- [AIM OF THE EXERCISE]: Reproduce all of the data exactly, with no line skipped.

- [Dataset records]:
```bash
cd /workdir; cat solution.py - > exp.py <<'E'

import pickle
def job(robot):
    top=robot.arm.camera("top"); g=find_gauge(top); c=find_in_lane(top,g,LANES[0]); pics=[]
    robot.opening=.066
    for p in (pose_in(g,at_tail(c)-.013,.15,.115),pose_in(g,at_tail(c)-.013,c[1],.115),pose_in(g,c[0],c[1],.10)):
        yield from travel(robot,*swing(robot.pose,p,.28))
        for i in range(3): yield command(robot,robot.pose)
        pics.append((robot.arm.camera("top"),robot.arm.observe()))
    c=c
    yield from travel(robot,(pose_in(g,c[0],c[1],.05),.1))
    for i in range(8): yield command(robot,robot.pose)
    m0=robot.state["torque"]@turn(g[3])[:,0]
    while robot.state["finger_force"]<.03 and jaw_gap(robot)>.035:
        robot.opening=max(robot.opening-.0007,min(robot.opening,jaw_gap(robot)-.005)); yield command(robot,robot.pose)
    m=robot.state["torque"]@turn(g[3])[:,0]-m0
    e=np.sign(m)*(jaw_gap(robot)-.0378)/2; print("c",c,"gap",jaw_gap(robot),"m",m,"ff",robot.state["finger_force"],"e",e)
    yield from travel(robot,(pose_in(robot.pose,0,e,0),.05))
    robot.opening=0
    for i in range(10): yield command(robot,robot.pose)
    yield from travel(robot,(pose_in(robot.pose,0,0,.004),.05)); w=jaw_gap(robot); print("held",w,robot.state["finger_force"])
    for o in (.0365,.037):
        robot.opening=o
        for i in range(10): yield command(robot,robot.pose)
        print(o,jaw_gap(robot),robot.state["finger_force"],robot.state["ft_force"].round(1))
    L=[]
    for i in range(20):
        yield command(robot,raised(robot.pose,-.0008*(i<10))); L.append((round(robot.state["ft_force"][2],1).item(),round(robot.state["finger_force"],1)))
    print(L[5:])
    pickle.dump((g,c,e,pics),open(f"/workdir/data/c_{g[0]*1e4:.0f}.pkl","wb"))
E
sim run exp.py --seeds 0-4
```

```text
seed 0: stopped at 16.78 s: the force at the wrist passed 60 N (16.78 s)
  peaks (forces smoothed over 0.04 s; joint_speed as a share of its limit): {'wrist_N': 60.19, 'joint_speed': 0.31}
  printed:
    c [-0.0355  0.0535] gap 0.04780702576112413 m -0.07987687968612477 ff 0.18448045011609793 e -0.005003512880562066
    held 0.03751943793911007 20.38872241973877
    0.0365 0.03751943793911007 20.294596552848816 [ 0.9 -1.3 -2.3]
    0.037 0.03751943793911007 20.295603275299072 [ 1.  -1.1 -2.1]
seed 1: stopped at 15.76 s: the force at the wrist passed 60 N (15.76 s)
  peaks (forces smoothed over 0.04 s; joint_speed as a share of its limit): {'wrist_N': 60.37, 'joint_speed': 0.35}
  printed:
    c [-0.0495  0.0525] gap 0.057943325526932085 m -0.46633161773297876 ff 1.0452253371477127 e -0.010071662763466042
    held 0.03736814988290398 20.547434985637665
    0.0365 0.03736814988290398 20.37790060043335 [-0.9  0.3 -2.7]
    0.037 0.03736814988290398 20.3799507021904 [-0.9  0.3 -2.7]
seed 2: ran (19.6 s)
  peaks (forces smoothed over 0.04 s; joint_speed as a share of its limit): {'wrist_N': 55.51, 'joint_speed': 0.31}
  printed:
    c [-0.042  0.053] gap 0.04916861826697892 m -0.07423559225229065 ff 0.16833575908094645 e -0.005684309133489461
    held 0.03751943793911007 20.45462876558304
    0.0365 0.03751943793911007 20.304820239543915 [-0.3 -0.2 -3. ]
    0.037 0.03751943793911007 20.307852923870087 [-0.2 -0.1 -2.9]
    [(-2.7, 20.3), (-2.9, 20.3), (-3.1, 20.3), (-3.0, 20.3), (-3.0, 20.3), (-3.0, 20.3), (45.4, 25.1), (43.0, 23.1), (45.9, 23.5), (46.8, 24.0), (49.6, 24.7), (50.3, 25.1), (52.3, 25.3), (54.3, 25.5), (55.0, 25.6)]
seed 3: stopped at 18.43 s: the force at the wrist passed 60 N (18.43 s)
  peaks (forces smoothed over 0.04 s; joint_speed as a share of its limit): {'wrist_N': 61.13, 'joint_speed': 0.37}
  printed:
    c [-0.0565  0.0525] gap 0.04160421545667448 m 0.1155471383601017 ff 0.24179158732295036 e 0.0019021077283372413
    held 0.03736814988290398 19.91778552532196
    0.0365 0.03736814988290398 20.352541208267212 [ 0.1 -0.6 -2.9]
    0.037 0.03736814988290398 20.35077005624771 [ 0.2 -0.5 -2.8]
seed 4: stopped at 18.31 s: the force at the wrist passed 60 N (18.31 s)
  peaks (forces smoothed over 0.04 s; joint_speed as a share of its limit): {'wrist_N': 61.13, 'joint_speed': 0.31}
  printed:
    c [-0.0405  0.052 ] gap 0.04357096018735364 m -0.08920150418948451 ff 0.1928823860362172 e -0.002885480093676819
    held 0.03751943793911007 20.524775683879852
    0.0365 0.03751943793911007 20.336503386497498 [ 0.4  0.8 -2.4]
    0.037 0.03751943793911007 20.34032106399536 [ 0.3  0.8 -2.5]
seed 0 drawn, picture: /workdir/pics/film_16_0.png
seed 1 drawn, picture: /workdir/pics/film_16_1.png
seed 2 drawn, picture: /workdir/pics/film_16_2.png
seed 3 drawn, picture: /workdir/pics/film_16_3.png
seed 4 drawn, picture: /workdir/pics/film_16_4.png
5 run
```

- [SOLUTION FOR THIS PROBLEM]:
```bash
cd /workdir; cat solution.py - > exp.py <<'E'

import pickle
def job(robot):
    top=robot.arm.camera("top"); g=find_gauge(top); c=find_in_lane(top,g,LANES[0]); pics=[]
    robot.opening=.066
    for p in (pose_in(g,at_tail(c)-.013,.15,.115),pose_in(g,at_tail(c)-.013,c[1],.115),pose_in(g,c[0],c[1],.10)):
        yield from travel(robot,*swing(robot.pose,p,.28))
        for i in range(3): yield command(robot,robot.pose)
        pics.append((robot.arm.camera("top"),robot.arm.observe()))
    c=c
    yield from travel(robot,(pose_in(g,c[0],c[1],.05),.1))
    for i in range(8): yield command(robot,robot.pose)
    m0=robot.state["torque"]@turn(g[3])[:,0]
    while robot.state["finger_force"]<.03 and jaw_gap(robot)>.035:
        robot.opening=max(robot.opening-.0007,min(robot.opening,jaw_gap(robot)-.005)); yield command(robot,robot.pose)
    m=robot.state["torque"]@turn(g[3])[:,0]-m0
    e=np.sign(m)*(jaw_gap(robot)-.0378)/2; print("c",c,"gap",jaw_gap(robot),"m",m,"ff",robot.state["finger_force"],"e",e)
    yield from travel(robot,(pose_in(robot.pose,0,e,0),.05))
    robot.opening=0
    for i in range(10): yield command(robot,robot.pose)
    yield from travel(robot,(pose_in(robot.pose,0,0,.004),.05)); w=jaw_gap(robot); print("held",w,robot.state["finger_force"])
    for o in (.0365,.037):
        robot.opening=o
        for i in range(10): yield command(robot,robot.pose)
        print(o,jaw_gap(robot),robot.state["finger_force"],robot.state["ft_force"].round(1))
    L=[]
    for i in range(20):
        yield command(robot,raised(robot.pose,-.0008*(i<10))); L.append((round(robot.state["ft_force"][2],1).item(),round(robot.state["finger_force"],1)))
    print(L[5:])
    pickle.dump((g,c,e,pics),open(f"/workdir/data/c_{g[0]*1e4:.0f}.pkl","wb"))
E
sim run exp.py --seeds 0-4
```

```text
seed 0: stopped at 16.78 s: the force at the wrist passed 60 N (16.78 s)
  peaks (forces smoothed over 0.04 s; joint_speed as a share of its limit): {'wrist_N': 60.19, 'joint_speed': 0.31}
  printed:
    c [-0.0355  0.0535] gap 0.04780702576112413 m -0.07987687968612477 ff 0.18448045011609793 e -0.005003512880562066
    held 0.03751943793911007 20.38872241973877
    0.0365 0.03751943793911007 20.294596552848816 [ 0.9 -1.3 -2.3]
    0.037 0.03751943793911007 20.295603275299072 [ 1.  -1.1 -2.1]
seed 1: stopped at 15.76 s: the force at the wrist passed 60 N (15.76 s)
  peaks (forces smoothed over 0.04 s; joint_speed as a share of its limit): {'wrist_N': 60.37, 'joint_speed': 0.35}
  printed:
    c [-0.0495  0.0525] gap 0.057943325526932085 m -0.46633161773297876 ff 1.0452253371477127 e -0.010071662763466042
    held 0.03736814988290398 20.547434985637665
    0.0365 0.03736814988290398 20.37790060043335 [-0.9  0.3 -2.7]
    0.037 0.03736814988290398 20.3799507021904 [-0.9  0.3 -2.7]
seed 2: ran (19.6 s)
  peaks (forces smoothed over 0.04 s; joint_speed as a share of its limit): {'wrist_N': 55.51, 'joint_speed': 0.31}
  printed:
    c [-0.042  0.053] gap 0.04916861826697892 m -0.07423559225229065 ff 0.16833575908094645 e -0.005684309133489461
    held 0.03751943793911007 20.45462876558304
    0.0365 0.03751943793911007 20.304820239543915 [-0.3 -0.2 -3. ]
    0.037 0.03751943793911007 20.307852923870087 [-0.2 -0.1 -2.9]
    [(-2.7, 20.3), (-2.9, 20.3), (-3.1, 20.3), (-3.0, 20.3), (-3.0, 20.3), (-3.0, 20.3), (45.4, 25.1), (43.0, 23.1), (45.9, 23.5), (46.8, 24.0), (49.6, 24.7), (50.3, 25.1), (52.3, 25.3), (54.3, 25.5), (55.0, 25.6)]
seed 3: stopped at 18.43 s: the force at the wrist passed 60 N (18.43 s)
  peaks (forces smoothed over 0.04 s; joint_speed as a share of its limit): {'wrist_N': 61.13, 'joint_speed': 0.37}
  printed:
    c [-0.0565  0.0525] gap 0.04160421545667448 m 0.1155471383601017 ff 0.24179158732295036 e 0.0019021077283372413
    held 0.03736814988290398 19.91778552532196
    0.0365 0.03736814988290398 20.352541208267212 [ 0.1 -0.6 -2.9]
    0.037 0.03736814988290398 20.35077005624771 [ 0.2 -0.5 -2.8]
seed 4: stopped at 18.31 s: the force at the wrist passed 60 N (18.31 s)
  peaks (forces smoothed over 0.04 s; joint_speed as a share of its limit): {'wrist_N': 61.13, 'joint_speed': 0.31}
  printed:
    c [-0.0405  0.052 ] gap 0.04357096018735364 m -0.08920150418948451 ff 0.1928823860362172 e -0.002885480093676819
    held 0.03751943793911007 20.524775683879852
    0.0365 0.03751943793911007 20.336503386497498 [ 0.4  0.8 -2.4]
    0.037 0.03751943793911007 20.34032106399536 [ 0.3  0.8 -2.5]
seed 0 drawn, picture: /workdir/pics/film_16_0.png
seed 1 drawn, picture: /workdir/pics/film_16_1.png
seed 2 drawn, picture: /workdir/pics/film_16_2.png
seed 3 drawn, picture: /workdir/pics/film_16_3.png
seed 4 drawn, picture: /workdir/pics/film_16_4.png
5 run
```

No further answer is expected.